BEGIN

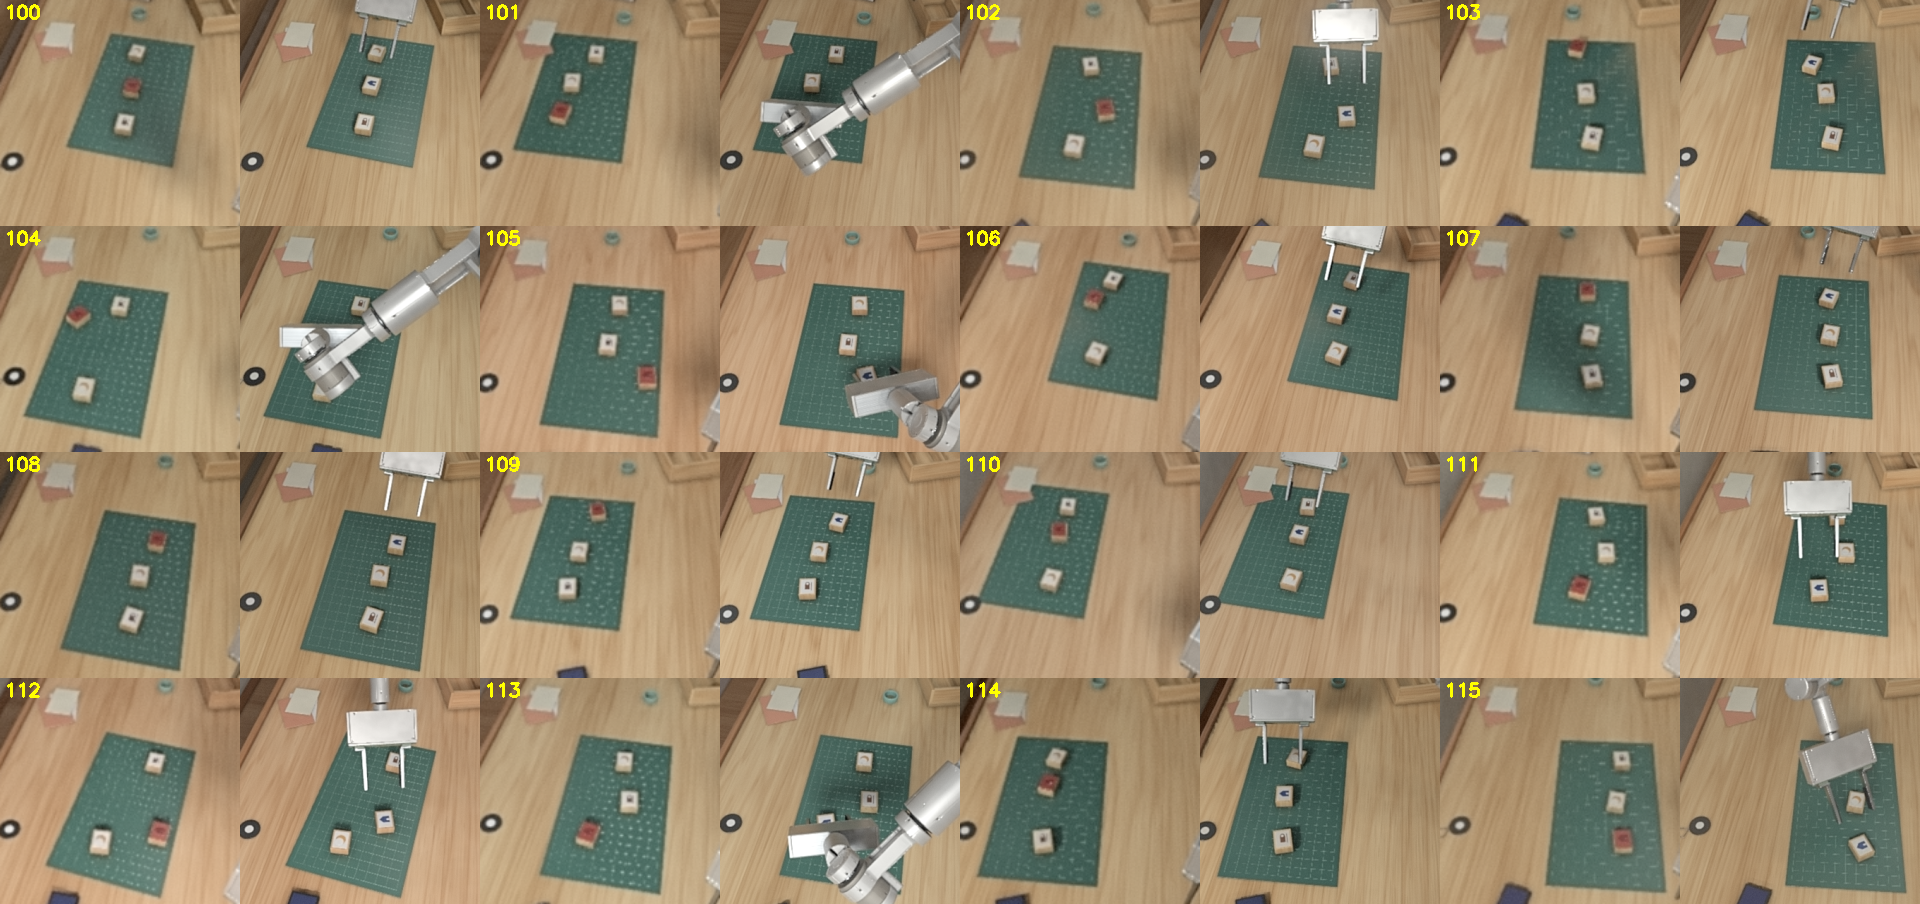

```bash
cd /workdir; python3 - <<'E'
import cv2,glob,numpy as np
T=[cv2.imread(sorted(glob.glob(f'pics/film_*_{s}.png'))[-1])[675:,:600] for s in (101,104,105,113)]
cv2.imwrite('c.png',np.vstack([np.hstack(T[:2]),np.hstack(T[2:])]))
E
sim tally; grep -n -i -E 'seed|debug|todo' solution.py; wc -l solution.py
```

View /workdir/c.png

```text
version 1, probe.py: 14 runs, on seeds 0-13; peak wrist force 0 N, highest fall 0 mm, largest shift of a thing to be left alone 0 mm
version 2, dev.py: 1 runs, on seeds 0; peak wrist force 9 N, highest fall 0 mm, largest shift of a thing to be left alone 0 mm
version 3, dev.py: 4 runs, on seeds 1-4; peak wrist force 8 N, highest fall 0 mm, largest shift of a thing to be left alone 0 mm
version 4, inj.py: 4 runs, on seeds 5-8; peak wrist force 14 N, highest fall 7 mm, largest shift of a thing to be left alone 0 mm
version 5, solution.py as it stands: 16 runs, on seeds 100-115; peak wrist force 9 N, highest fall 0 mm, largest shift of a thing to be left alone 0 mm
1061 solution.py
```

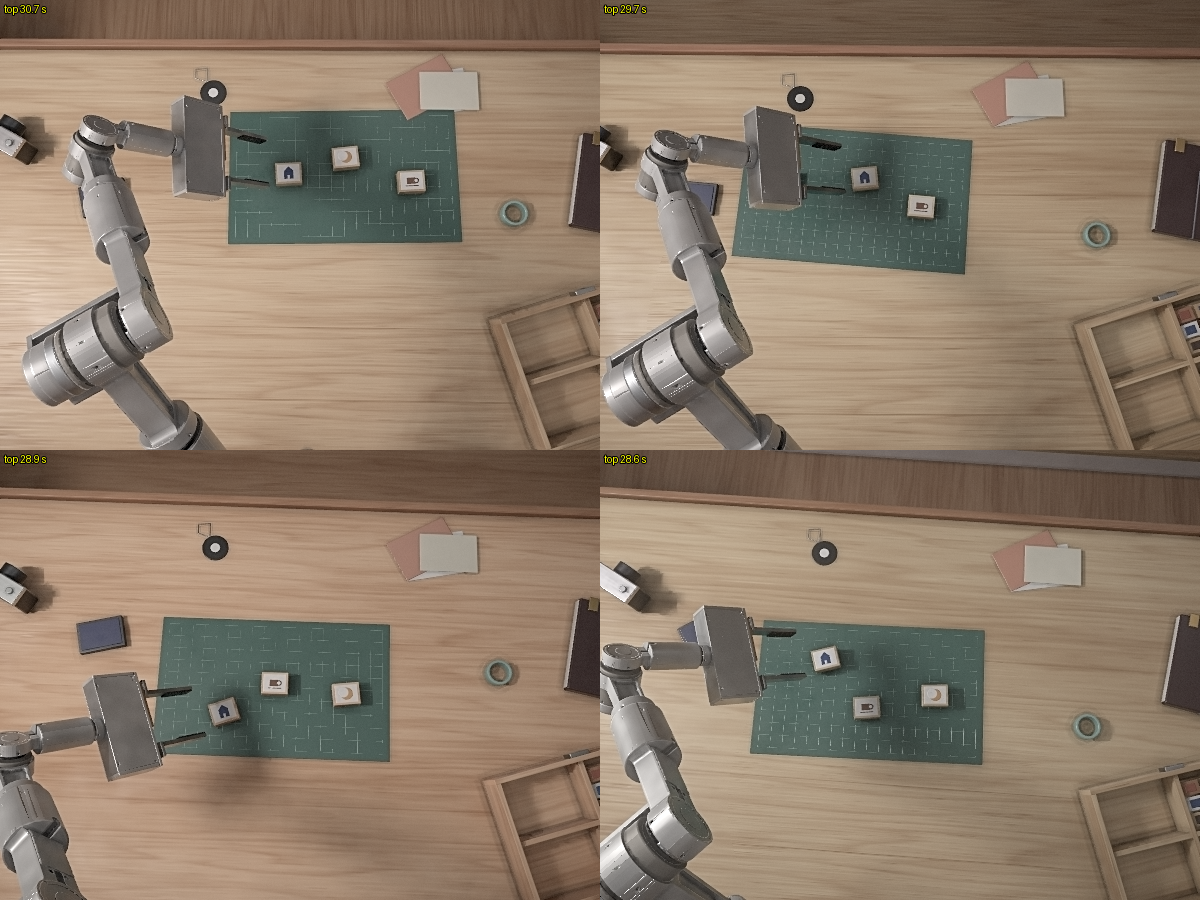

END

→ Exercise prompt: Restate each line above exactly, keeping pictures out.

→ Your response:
```bash
cd /workdir; python3 - <<'E'
import cv2,glob,numpy as np
T=[cv2.imread(sorted(glob.glob(f'pics/film_*_{s}.png'))[-1])[675:,:600] for s in (101,104,105,113)]
cv2.imwrite('c.png',np.vstack([np.hstack(T[:2]),np.hstack(T[2:])]))
E
sim tally; grep -n -i -E 'seed|debug|todo' solution.py; wc -l solution.py
```

View /workdir/c.png

```text
version 1, probe.py: 14 runs, on seeds 0-13; peak wrist force 0 N, highest fall 0 mm, largest shift of a thing to be left alone 0 mm
version 2, dev.py: 1 runs, on seeds 0; peak wrist force 9 N, highest fall 0 mm, largest shift of a thing to be left alone 0 mm
version 3, dev.py: 4 runs, on seeds 1-4; peak wrist force 8 N, highest fall 0 mm, largest shift of a thing to be left alone 0 mm
version 4, inj.py: 4 runs, on seeds 5-8; peak wrist force 14 N, highest fall 7 mm, largest shift of a thing to be left alone 0 mm
version 5, solution.py as it stands: 16 runs, on seeds 100-115; peak wrist force 9 N, highest fall 0 mm, largest shift of a thing to be left alone 0 mm
1061 solution.py
```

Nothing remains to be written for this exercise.